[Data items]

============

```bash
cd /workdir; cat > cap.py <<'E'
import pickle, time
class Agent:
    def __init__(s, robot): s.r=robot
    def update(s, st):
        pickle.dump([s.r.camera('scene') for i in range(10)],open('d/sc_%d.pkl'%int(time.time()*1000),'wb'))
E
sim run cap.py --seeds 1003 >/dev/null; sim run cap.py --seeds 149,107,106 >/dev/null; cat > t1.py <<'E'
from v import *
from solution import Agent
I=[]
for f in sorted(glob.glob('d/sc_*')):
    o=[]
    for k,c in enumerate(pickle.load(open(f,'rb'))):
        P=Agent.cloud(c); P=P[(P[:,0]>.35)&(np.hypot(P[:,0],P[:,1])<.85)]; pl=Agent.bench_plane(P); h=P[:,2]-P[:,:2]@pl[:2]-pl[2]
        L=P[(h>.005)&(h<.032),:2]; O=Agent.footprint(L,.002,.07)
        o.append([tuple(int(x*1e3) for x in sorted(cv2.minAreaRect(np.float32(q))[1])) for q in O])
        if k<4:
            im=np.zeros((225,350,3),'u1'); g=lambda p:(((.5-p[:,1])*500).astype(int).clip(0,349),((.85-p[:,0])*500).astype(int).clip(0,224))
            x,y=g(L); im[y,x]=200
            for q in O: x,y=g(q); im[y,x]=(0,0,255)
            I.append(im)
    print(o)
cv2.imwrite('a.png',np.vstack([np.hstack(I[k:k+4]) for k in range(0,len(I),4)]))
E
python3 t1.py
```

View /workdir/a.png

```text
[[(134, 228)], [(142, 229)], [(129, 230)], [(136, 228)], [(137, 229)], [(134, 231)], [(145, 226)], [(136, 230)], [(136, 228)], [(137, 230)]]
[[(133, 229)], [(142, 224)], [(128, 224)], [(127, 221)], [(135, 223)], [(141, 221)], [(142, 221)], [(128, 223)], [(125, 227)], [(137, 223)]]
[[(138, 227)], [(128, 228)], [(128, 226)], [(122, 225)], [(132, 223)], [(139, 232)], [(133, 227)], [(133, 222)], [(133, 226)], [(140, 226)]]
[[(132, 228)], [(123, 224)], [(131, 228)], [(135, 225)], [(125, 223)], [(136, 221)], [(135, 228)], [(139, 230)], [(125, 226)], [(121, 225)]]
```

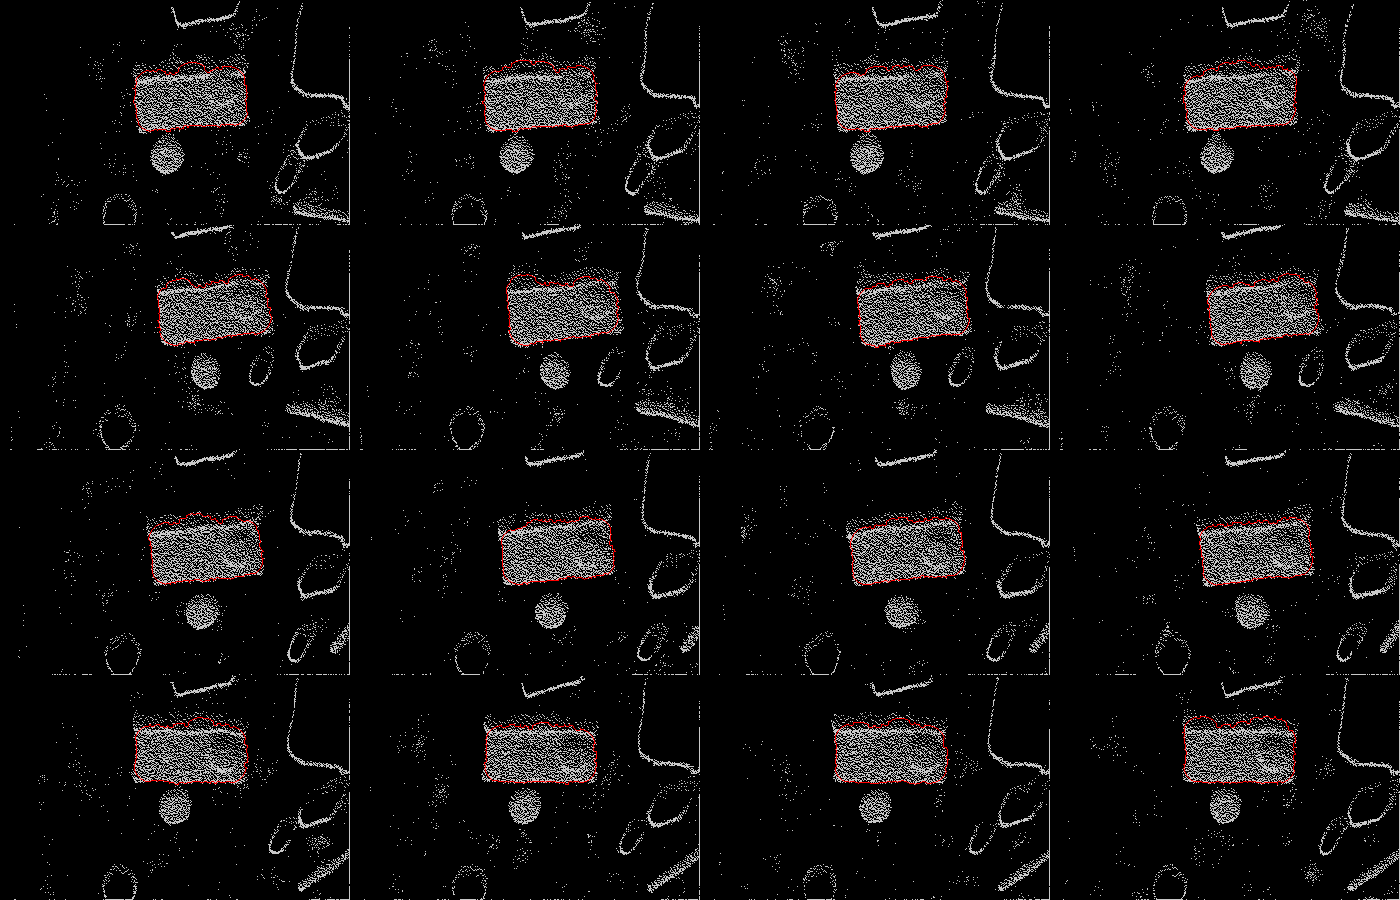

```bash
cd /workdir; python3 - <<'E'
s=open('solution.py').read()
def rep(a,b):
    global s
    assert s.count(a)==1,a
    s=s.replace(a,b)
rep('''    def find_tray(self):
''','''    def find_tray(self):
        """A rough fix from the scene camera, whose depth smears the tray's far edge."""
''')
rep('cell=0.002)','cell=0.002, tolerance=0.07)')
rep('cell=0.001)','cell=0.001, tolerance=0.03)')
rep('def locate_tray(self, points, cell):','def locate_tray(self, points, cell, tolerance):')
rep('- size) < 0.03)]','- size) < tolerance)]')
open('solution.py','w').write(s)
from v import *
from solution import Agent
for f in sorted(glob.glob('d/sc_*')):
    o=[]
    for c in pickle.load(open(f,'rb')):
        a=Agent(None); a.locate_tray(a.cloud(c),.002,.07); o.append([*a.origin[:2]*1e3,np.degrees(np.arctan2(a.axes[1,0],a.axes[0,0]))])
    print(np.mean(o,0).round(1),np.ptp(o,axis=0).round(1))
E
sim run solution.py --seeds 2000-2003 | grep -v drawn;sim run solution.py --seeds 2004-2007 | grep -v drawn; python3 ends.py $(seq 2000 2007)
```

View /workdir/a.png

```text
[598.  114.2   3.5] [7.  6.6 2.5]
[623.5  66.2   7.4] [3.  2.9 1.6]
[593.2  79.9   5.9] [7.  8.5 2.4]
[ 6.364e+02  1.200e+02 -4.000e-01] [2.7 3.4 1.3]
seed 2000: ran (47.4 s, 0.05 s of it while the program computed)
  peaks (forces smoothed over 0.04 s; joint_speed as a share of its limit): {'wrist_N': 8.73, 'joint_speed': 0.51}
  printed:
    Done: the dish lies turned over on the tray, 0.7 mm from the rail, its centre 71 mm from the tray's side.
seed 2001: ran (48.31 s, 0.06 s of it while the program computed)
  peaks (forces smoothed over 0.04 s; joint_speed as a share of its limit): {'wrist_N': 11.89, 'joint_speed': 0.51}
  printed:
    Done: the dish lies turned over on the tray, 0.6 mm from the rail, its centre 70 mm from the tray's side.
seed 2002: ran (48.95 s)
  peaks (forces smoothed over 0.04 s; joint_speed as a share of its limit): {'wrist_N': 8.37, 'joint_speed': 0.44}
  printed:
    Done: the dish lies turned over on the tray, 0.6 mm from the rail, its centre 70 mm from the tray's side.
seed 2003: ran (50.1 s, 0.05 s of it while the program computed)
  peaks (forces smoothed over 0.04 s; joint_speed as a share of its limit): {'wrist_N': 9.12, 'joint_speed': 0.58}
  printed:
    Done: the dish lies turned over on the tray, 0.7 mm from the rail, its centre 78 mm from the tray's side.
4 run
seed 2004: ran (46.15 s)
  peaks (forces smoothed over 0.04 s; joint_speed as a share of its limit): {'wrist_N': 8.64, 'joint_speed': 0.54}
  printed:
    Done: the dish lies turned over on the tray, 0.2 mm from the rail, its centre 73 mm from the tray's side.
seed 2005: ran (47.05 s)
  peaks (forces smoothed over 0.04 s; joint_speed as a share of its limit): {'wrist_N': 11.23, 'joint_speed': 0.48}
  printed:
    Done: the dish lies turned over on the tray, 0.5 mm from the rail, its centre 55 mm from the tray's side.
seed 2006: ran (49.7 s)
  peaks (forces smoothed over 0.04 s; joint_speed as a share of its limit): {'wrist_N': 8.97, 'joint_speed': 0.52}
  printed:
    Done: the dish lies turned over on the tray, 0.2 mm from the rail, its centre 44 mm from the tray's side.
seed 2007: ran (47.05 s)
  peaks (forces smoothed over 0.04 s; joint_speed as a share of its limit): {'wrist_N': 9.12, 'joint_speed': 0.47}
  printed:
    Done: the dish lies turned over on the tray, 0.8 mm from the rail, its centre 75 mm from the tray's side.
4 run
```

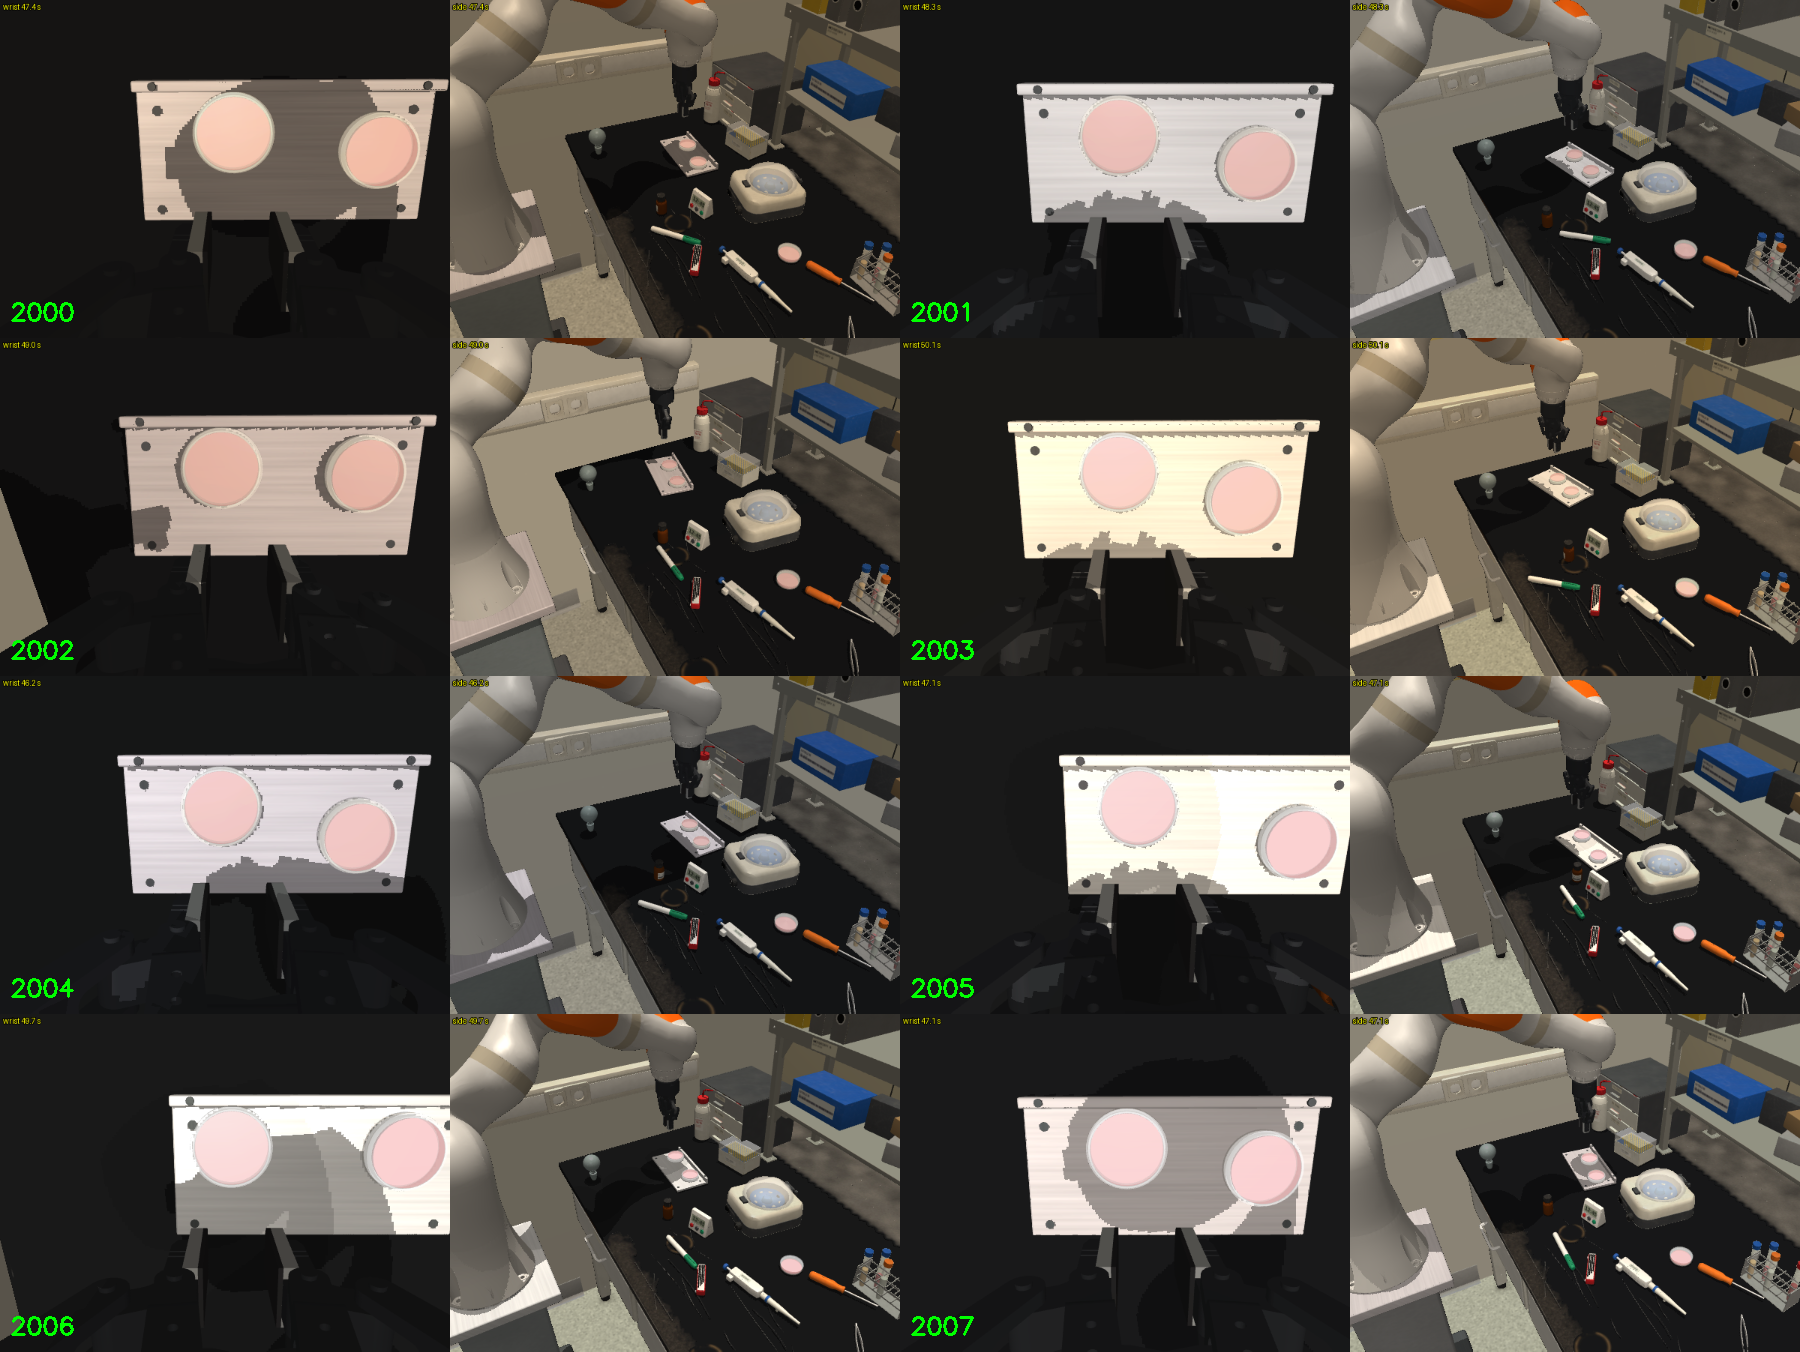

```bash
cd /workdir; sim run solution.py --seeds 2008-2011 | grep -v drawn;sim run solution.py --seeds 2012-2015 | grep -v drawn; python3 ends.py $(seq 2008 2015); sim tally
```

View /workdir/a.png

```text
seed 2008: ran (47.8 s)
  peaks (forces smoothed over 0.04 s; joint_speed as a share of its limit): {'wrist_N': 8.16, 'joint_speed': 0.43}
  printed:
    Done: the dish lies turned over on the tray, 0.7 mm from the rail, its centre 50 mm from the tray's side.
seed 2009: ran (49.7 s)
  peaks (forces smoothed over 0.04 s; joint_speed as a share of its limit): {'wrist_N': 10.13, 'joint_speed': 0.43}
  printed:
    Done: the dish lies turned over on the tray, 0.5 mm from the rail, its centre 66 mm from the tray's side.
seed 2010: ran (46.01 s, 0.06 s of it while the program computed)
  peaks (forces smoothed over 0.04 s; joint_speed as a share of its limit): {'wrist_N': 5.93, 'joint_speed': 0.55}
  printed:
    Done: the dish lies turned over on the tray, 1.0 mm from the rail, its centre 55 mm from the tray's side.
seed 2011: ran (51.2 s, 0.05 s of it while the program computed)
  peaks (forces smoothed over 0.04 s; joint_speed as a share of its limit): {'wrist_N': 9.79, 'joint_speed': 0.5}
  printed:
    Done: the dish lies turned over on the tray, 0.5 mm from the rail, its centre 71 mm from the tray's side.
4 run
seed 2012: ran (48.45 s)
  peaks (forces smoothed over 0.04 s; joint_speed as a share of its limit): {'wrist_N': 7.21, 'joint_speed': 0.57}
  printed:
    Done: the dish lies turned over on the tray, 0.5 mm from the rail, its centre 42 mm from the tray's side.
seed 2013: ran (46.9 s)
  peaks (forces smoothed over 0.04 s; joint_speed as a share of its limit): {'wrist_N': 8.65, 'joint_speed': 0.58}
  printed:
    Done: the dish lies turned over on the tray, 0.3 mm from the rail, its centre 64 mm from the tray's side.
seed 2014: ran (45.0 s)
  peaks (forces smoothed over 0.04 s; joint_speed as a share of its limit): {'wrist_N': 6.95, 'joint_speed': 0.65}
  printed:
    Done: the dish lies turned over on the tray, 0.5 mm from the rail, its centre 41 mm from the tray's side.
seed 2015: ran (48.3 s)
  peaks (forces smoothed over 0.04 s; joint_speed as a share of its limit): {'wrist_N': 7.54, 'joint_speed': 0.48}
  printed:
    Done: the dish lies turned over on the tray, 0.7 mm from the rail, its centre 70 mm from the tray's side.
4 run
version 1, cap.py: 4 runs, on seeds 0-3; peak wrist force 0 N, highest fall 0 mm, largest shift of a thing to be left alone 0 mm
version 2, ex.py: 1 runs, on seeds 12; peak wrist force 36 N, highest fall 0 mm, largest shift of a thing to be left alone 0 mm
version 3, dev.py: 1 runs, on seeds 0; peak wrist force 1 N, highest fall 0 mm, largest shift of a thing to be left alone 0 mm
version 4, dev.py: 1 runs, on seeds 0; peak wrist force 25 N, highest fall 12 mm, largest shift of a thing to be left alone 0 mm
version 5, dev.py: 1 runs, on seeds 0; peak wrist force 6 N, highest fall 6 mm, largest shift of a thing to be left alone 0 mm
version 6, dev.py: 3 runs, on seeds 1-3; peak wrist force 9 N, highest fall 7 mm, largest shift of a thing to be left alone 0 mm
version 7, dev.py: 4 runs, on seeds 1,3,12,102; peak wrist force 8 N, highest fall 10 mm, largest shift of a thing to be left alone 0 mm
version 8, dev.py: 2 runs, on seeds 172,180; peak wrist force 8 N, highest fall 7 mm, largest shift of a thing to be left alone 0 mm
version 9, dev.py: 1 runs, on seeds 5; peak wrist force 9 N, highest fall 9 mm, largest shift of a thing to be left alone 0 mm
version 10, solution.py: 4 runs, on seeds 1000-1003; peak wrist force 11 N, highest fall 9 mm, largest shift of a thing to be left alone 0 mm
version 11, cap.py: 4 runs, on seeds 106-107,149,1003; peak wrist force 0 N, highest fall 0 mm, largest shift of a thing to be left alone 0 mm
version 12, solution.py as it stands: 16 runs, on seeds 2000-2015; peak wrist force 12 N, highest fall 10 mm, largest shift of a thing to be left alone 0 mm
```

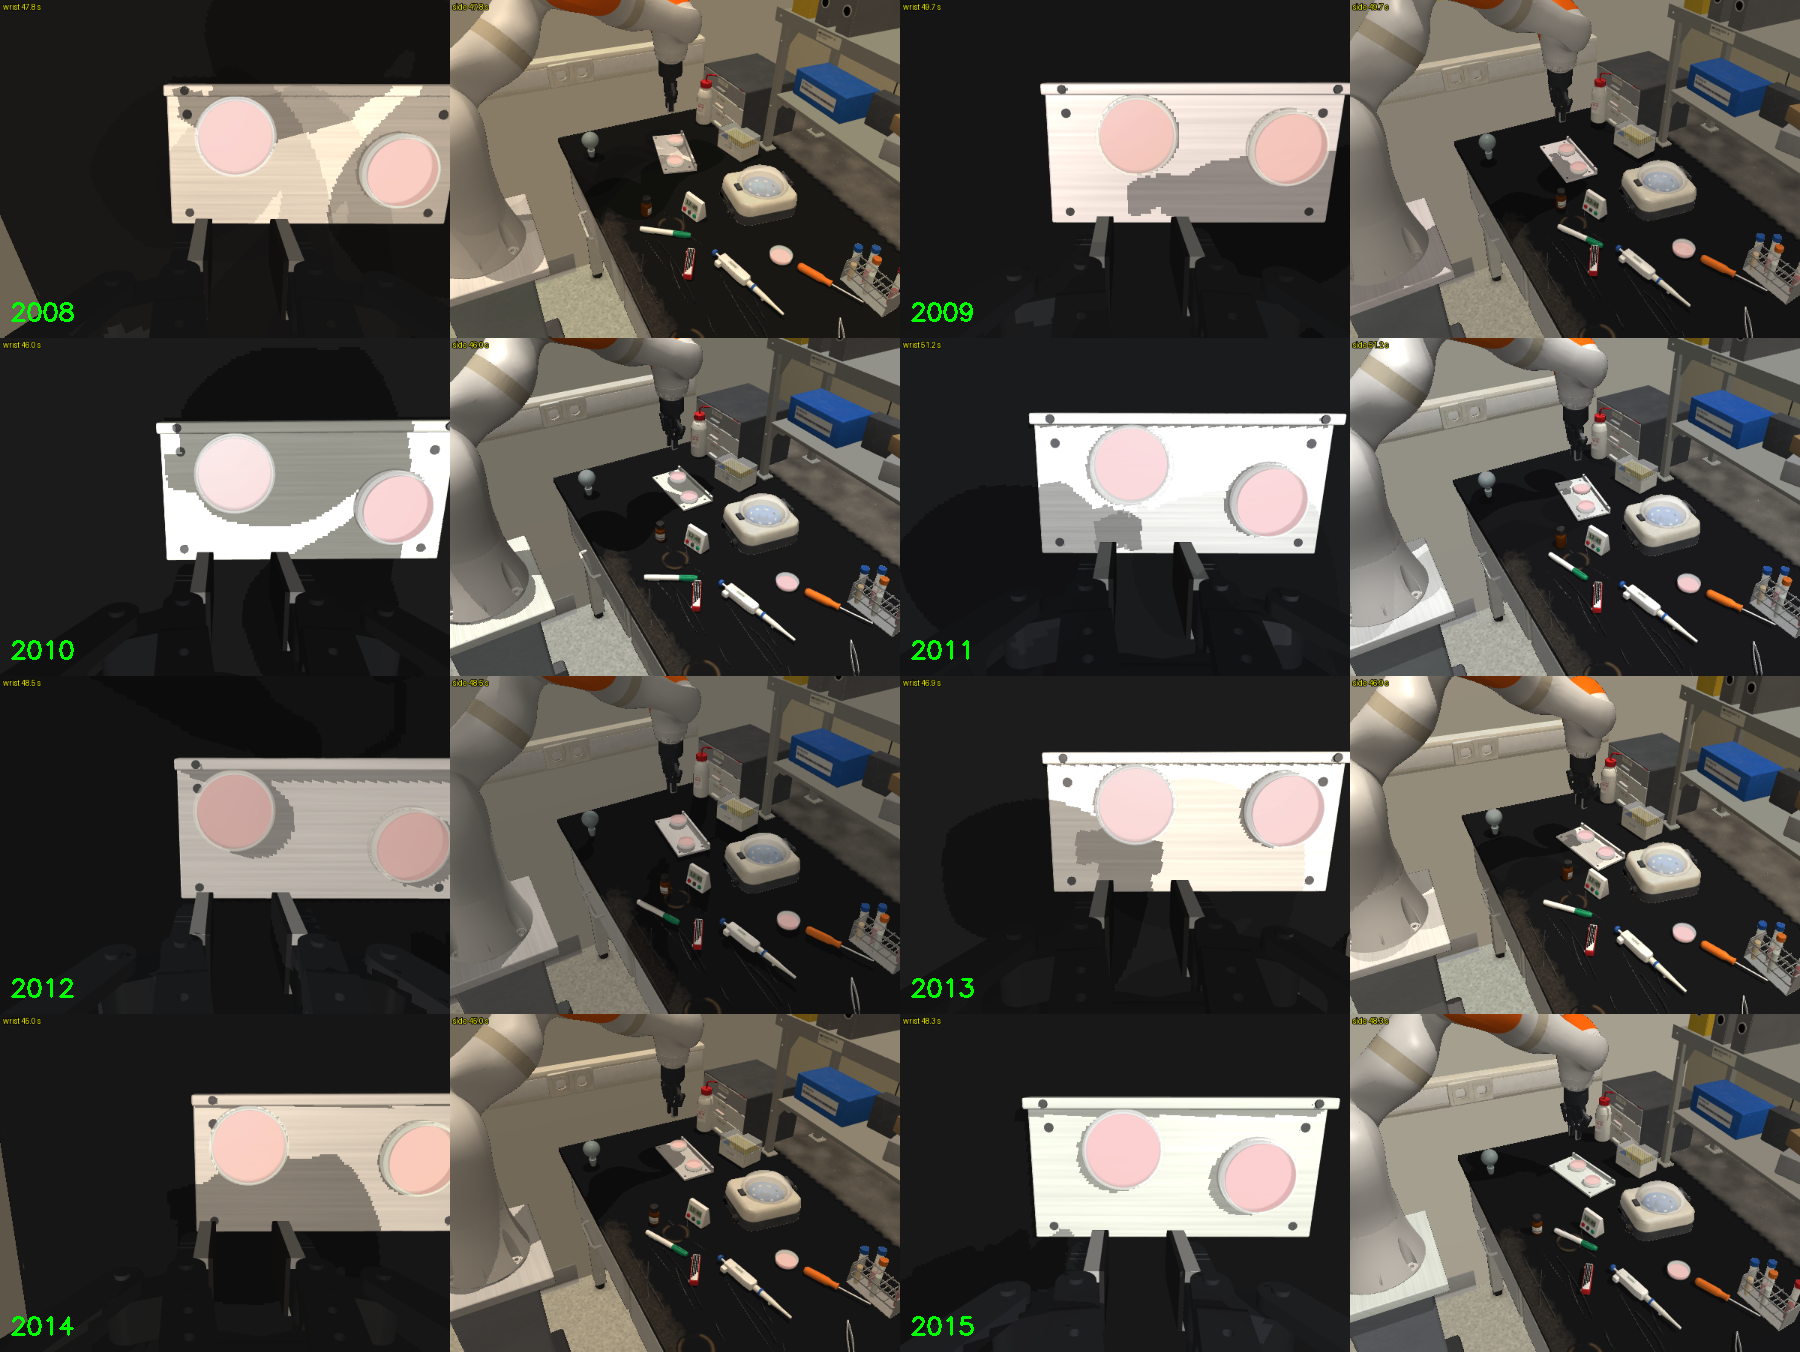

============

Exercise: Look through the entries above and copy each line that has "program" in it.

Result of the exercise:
seed 2000: ran (47.4 s, 0.05 s of it while the program computed)
seed 2001: ran (48.31 s, 0.06 s of it while the program computed)
seed 2003: ran (50.1 s, 0.05 s of it while the program computed)
seed 2010: ran (46.01 s, 0.06 s of it while the program computed)
seed 2011: ran (51.2 s, 0.05 s of it while the program computed)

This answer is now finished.